Brussels Sprouts in Mustard Sauce
Makes 6 to 8 servings
|1-1/2||pounds fresh brussels sprouts*|
|1/3||cup chopped shallots or onion|
|1||tablespoon plus 1-1/2 teaspoons tarragon Dijon mustard** or Dusseldorf mustard|
|1/8||teaspoon black pepper|
|1-1/2||tablespoons grated Parmesan cheese (optional)|
*Or, substitute 2 (10-ounce) packages frozen brussels sprouts. Cook according to package directions; drain and rinse as directed.
**Or, substitute 1 tablespoon plus 1-1/2 teaspoons Dijon mustard and 1/2 teaspoon dried tarragon for tarragon Dijon mustard.
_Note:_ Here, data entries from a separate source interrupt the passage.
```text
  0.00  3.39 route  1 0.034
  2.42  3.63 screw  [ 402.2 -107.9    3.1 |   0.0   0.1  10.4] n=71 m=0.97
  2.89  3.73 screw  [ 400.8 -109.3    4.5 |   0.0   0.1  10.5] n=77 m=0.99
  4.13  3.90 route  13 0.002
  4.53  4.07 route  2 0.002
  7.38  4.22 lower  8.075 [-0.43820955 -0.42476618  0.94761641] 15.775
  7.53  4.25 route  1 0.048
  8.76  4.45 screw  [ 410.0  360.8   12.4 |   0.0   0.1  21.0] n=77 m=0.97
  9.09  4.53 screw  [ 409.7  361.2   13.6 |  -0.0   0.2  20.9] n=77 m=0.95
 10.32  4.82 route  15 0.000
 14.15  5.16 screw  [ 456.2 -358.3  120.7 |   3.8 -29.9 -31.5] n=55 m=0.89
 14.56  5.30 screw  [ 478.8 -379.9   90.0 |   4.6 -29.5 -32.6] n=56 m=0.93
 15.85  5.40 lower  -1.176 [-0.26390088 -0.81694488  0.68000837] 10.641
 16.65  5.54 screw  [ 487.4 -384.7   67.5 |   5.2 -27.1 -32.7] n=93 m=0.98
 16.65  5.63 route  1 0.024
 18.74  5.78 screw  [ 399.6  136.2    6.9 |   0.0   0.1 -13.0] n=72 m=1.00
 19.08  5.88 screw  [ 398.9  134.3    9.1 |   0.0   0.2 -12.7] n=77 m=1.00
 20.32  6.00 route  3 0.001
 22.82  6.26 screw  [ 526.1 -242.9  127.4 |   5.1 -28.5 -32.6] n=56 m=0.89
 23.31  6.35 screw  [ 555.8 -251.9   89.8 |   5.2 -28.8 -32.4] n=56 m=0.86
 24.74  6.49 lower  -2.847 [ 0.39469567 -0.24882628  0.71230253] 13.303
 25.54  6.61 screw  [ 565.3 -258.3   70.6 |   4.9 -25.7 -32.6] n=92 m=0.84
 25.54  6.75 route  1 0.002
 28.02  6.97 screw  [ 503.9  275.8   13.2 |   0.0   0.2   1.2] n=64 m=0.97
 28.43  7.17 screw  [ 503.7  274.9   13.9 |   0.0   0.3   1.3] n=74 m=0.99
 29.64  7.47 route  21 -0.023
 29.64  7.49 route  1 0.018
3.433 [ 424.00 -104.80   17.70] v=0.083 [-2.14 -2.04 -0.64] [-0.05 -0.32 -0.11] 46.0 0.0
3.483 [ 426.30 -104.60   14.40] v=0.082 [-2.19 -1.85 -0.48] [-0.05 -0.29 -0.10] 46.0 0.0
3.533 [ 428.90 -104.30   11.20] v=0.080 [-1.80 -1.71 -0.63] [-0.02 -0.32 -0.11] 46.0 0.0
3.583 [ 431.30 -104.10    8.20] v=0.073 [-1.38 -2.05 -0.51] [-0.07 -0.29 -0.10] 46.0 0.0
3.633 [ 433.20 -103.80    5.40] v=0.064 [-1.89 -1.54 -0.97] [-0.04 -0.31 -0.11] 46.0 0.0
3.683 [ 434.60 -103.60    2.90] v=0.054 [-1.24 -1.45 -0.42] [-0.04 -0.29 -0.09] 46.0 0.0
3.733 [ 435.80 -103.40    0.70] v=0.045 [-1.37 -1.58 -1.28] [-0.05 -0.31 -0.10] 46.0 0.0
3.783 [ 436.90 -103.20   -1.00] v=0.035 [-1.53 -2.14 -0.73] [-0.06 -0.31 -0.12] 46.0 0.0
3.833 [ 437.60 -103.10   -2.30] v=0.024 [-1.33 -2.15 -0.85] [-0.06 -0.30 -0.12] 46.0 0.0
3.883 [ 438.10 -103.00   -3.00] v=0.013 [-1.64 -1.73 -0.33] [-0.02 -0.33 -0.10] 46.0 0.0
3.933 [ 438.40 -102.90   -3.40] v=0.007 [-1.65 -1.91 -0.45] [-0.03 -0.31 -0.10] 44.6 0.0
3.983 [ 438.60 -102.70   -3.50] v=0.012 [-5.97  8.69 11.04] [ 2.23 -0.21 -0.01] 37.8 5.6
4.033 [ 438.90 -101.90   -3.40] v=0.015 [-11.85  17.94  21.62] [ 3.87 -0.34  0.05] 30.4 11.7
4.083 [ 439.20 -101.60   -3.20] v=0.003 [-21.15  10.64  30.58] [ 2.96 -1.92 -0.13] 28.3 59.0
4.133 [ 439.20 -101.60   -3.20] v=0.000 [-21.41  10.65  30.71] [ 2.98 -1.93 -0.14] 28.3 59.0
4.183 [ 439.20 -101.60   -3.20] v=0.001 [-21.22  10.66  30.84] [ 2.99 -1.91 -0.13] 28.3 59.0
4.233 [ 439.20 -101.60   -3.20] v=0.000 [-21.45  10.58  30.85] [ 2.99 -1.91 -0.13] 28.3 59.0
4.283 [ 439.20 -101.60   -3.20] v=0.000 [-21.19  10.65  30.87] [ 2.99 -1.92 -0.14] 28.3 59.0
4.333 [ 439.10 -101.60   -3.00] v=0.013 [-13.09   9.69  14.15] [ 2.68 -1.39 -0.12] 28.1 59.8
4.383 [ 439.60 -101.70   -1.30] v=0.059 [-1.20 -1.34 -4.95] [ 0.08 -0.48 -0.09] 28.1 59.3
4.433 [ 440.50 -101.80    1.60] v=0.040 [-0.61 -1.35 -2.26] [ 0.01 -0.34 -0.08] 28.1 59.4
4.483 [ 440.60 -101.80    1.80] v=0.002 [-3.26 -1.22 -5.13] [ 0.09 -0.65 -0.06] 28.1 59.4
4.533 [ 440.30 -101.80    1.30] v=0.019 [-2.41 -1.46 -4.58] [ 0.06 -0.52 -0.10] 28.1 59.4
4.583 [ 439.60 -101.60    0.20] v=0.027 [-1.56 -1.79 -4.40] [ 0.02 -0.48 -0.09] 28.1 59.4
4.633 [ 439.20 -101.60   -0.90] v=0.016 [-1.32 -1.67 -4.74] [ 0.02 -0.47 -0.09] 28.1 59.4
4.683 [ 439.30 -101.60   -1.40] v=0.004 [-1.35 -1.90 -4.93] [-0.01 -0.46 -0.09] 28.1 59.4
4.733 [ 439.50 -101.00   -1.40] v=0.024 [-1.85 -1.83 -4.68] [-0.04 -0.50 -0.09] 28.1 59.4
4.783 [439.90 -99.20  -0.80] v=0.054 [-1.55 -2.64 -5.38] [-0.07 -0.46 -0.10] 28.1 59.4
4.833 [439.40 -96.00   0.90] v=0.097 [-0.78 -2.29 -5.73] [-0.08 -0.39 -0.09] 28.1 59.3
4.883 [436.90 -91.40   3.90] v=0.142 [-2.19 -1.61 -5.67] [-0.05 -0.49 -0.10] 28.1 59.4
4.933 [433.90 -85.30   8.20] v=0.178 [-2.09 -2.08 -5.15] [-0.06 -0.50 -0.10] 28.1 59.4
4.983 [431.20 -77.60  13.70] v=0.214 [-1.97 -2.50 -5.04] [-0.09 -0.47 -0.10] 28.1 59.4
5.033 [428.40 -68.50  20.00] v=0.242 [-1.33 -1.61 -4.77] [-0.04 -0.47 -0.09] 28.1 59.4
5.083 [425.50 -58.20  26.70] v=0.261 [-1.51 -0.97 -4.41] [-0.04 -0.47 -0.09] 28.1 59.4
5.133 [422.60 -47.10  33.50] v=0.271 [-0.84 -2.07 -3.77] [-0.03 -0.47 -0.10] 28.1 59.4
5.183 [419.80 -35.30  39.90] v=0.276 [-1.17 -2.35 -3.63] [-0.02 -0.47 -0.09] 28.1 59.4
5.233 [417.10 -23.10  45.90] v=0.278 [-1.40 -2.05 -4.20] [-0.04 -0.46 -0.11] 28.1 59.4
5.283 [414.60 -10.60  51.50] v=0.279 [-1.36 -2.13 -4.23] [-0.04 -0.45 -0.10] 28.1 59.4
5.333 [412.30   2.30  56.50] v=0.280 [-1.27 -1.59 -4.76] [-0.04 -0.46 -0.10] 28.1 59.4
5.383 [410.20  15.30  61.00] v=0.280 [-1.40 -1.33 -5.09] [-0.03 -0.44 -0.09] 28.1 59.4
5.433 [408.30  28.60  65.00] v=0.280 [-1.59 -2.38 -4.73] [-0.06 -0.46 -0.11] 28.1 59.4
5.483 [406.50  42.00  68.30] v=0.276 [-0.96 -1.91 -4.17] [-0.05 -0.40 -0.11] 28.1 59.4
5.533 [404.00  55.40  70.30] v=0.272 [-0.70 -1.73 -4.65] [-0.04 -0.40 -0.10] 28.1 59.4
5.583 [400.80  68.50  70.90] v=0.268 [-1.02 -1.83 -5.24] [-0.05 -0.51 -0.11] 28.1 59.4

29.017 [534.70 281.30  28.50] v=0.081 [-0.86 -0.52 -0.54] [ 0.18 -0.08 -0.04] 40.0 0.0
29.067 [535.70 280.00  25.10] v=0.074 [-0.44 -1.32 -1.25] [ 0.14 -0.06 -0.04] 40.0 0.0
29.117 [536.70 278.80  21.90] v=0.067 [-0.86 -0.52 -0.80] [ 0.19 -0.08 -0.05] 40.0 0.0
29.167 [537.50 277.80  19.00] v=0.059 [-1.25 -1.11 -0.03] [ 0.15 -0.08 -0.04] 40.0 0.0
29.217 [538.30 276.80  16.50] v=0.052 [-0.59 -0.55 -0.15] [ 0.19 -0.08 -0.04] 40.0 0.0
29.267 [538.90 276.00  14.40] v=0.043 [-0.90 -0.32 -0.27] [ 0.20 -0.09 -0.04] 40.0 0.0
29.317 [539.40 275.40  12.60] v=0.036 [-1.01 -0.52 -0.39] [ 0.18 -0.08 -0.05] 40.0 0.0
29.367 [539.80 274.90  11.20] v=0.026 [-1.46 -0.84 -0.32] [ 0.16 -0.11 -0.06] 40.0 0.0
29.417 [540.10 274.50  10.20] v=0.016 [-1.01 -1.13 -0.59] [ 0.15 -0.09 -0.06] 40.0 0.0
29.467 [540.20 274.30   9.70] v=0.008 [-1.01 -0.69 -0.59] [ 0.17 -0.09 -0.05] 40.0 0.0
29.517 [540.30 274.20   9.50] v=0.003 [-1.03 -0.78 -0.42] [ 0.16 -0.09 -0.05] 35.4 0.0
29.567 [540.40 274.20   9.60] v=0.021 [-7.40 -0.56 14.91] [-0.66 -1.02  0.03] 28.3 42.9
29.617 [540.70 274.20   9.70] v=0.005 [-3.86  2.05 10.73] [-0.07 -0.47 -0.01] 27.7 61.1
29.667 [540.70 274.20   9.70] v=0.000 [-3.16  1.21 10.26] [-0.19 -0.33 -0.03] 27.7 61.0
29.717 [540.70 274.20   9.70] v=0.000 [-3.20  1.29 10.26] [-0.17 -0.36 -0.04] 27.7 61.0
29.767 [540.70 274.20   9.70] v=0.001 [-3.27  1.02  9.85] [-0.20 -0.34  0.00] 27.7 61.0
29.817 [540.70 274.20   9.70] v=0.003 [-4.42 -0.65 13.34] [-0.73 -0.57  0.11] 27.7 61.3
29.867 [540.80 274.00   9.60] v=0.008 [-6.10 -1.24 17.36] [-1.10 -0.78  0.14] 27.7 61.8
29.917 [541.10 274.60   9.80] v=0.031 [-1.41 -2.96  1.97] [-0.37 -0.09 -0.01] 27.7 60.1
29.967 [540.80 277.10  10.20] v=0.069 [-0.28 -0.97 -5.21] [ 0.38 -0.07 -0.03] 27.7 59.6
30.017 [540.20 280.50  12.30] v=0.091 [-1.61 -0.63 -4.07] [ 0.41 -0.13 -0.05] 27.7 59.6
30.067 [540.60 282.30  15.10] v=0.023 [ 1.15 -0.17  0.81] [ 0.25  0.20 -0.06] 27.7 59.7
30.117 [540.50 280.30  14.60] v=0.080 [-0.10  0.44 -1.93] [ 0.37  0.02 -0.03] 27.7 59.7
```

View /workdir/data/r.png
- Cut stem from each brussels sprout and pull off outer bruised leaves. Cut an "X" deep into stem end of each brussels sprout. If some brussels sprouts are larger than others, cut large brussels sprouts lengthwise into halves.
- Bring 2 quarts salted water to a boil in large saucepan. Add brussels sprouts; return to a boil. Boil uncovered 7 to 10 minutes or until almost tender when pierced with fork. Drain. Rinse under cold water; drain thoroughly.
- Melt butter in same saucepan over medium heat. Add shallots; cook 3 minutes, stirring occasionally.
- Add half-and-half, mustard, salt and pepper. Simmer 1 minute or until thickened.
- Add brussels sprouts; heat about 1 minute or until heated through, tossing gently with sauce.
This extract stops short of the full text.